GitHub Profile - November 3, 2016

It's also been a bit more stress than I'm used to. I think this comes from a couple things, including turning my hobby into my job and the fact that I've set a lot of high expectations for myself. As a developer evangelist, I get to create my own job. That means that I can speak at the conferences I want to, write the code I want to, create the blog posts I want to, and everything else in between.

At the end of September, I finished updating the JHipster Mini-Book for JHipster 3.x. It's gone through tech editing and it's being copyedited right now. I hope to release it within a week.

In early October, I said I'd commit to writing one blog post per week, develop a JHipster module for Stormpath, and help get their Angular 2 support good enough for an alpha release. I'm happy to report that I've been able to accomplish most of these things, and I hope to show off our Angular 2 support soon.

I then channeled my efforts into integrating Stormpath's Java SDK with their AngularJS directives. You can read about how I did that in the article Get Started With AngularJS, Spring Boot, and Stormpath. Unlike my previous AngularJS tutorial, this one connects to a backend and shows how to communicate with Spring Boot cross-domain.

If you like to read code more than words, you can look at the example project's commits on GitHub.

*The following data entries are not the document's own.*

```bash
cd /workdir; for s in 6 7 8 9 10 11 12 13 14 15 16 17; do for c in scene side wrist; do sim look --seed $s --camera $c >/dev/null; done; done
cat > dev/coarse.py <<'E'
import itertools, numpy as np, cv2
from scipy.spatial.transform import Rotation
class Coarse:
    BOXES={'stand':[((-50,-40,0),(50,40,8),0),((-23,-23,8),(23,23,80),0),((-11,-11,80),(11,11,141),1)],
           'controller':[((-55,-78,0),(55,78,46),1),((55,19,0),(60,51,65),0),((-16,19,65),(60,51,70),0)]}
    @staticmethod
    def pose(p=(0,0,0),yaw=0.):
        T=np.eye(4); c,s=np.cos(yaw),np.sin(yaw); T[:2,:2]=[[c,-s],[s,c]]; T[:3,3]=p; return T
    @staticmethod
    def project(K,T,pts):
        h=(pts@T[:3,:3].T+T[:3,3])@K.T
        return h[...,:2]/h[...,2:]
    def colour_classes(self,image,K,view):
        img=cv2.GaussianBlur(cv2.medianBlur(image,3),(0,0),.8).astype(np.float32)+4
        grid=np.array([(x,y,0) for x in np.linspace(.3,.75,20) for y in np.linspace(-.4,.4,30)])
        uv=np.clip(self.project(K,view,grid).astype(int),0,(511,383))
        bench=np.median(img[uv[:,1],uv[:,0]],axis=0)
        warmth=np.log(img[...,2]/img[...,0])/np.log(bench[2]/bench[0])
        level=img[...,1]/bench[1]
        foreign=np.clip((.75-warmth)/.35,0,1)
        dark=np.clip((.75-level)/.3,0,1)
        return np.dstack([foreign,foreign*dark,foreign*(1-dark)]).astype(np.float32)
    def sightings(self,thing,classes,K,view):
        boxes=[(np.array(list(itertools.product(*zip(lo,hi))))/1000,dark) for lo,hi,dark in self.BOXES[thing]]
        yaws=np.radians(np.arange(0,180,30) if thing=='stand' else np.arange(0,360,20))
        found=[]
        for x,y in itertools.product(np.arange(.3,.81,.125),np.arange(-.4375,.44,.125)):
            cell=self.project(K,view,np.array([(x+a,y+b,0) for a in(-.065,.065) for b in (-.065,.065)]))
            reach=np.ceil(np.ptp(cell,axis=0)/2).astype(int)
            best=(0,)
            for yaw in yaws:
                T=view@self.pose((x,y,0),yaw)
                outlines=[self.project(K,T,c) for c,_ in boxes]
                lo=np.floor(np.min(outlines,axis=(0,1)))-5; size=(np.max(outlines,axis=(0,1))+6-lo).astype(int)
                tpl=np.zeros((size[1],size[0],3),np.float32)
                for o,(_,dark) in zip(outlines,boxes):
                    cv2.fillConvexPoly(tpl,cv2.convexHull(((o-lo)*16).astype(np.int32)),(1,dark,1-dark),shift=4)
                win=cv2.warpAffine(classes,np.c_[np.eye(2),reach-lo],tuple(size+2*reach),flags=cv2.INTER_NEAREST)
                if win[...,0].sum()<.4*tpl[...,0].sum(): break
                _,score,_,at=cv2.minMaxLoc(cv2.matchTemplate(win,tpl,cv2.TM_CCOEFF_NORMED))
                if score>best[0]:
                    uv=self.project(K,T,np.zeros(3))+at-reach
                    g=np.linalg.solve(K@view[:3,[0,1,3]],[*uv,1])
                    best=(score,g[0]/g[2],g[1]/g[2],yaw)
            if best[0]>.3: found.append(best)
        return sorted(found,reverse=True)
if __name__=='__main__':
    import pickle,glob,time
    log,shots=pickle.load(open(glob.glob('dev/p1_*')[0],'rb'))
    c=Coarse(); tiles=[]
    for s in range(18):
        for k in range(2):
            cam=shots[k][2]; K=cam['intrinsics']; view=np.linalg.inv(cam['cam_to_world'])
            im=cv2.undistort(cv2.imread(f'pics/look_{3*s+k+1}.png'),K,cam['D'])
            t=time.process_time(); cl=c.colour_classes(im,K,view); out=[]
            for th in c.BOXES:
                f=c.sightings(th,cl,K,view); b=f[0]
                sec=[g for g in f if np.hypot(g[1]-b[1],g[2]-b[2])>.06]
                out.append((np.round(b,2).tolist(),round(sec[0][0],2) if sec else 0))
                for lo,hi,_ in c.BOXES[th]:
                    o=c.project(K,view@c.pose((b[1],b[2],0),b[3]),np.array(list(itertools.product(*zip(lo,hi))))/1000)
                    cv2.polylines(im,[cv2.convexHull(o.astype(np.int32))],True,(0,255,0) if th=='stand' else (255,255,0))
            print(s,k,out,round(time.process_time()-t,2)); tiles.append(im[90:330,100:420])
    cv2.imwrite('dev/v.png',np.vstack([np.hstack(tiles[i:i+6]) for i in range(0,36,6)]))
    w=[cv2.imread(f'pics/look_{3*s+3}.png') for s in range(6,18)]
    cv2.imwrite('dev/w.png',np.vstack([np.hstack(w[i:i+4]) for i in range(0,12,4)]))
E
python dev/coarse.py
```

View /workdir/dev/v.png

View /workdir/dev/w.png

  1. Create an AngularJS UI with search and edit features.
  2. Create a Spring Boot app with Stormpath.
  3. Develop an API to CRUD people with Spring Data REST.
  4. Integrate AngularJS and Spring Boot apps.
  5. Integrate Stormpath into AngularJS for login, registration, and forgot password.

Last week, I released a JHipster module that integrates Stormpath. This exercise was good because I was able to identify some gaps in Stormpath's SDKs and fix them. Getting something to work made me feel good; having the ability to improve the developer experience was even better! Of course, I blogged about what I learned.

This week, I edited and code-reviewed some posts from Karl Penzhorn on React With Spring Boot and using WebPack With React. I also got to bang my head against the wall writing Angular 2 tests. If you're writing a module for Angular 2, generator-angular2-module provides a nice starting point.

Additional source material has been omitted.